I have out read all your answers both pro and con to ds. They have made him think - especially JudgeJudy's story of a body belt being opened while being worn Shock.

And he has bought a ticket ...

With much trepidation I have agreed, with lots of provisos about the 'responsible' Hmm adult. I really don't know if I have done the right thing in fact I know I haven't but if nothing else I will make bloody sure that ds will be the most well prepared, security conscious festival goer in my power to make.

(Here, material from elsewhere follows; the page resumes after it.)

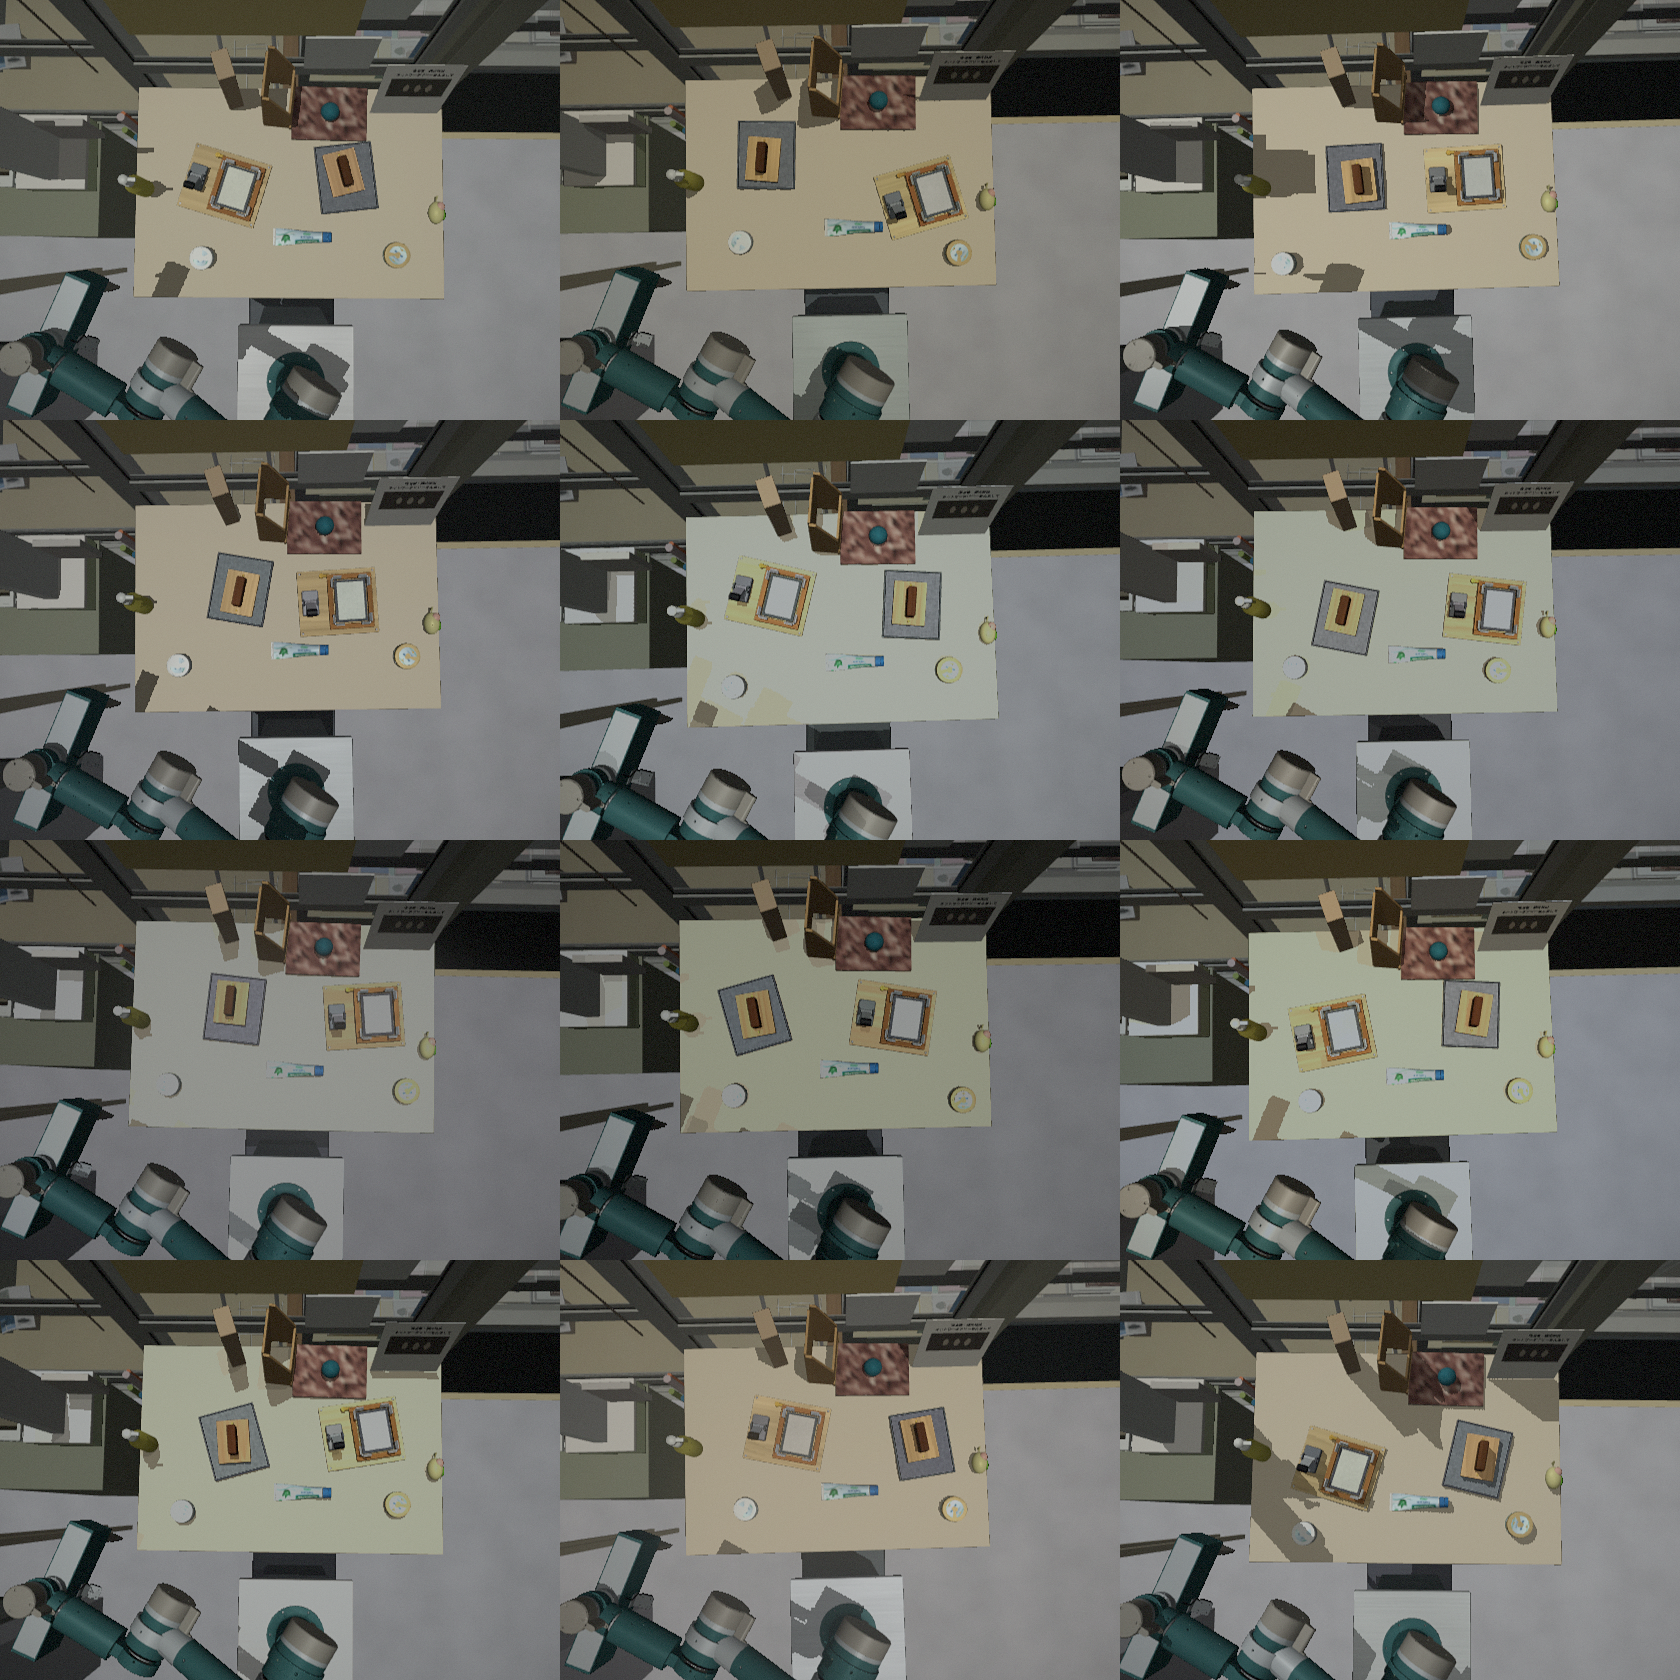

And if all else fails, he has paid the extra so he can sell back the ticket if plans change (or I lose my nerve).

OP posts:
malovitt · 13/03/2012 21:23

I would let him go.

I've been to Reading loads of times & took my dcs along when they were 12/13, then my DS went last year without adults with a group of his friends aged 15/16 and they were fine, he had a wonderful time.(He is also very sensible and doesn't drink either)

It's incredibly easy to get in if you're underage - you just tag along with someone who looks 18. Once you're in, no-one asks you where your adult is - it's too busy.

No aerosols/camping gas is allowed now so dangerous exploding campfires are a thing of the past thankfully. Make sure he only takes stuff he's prepared not to bring back as theft from tents is pretty rife, although security has been really stepped up in the last few years.

Slambang · 13/03/2012 21:28

Oh thanks malovitt Smile - I was bracing myself for a slating for letting him go. Massive relief that not everybody thinks he's going to be mugged/burnt in a tent fire/ peed on/vomited on/ drugged and that he actually might have fun.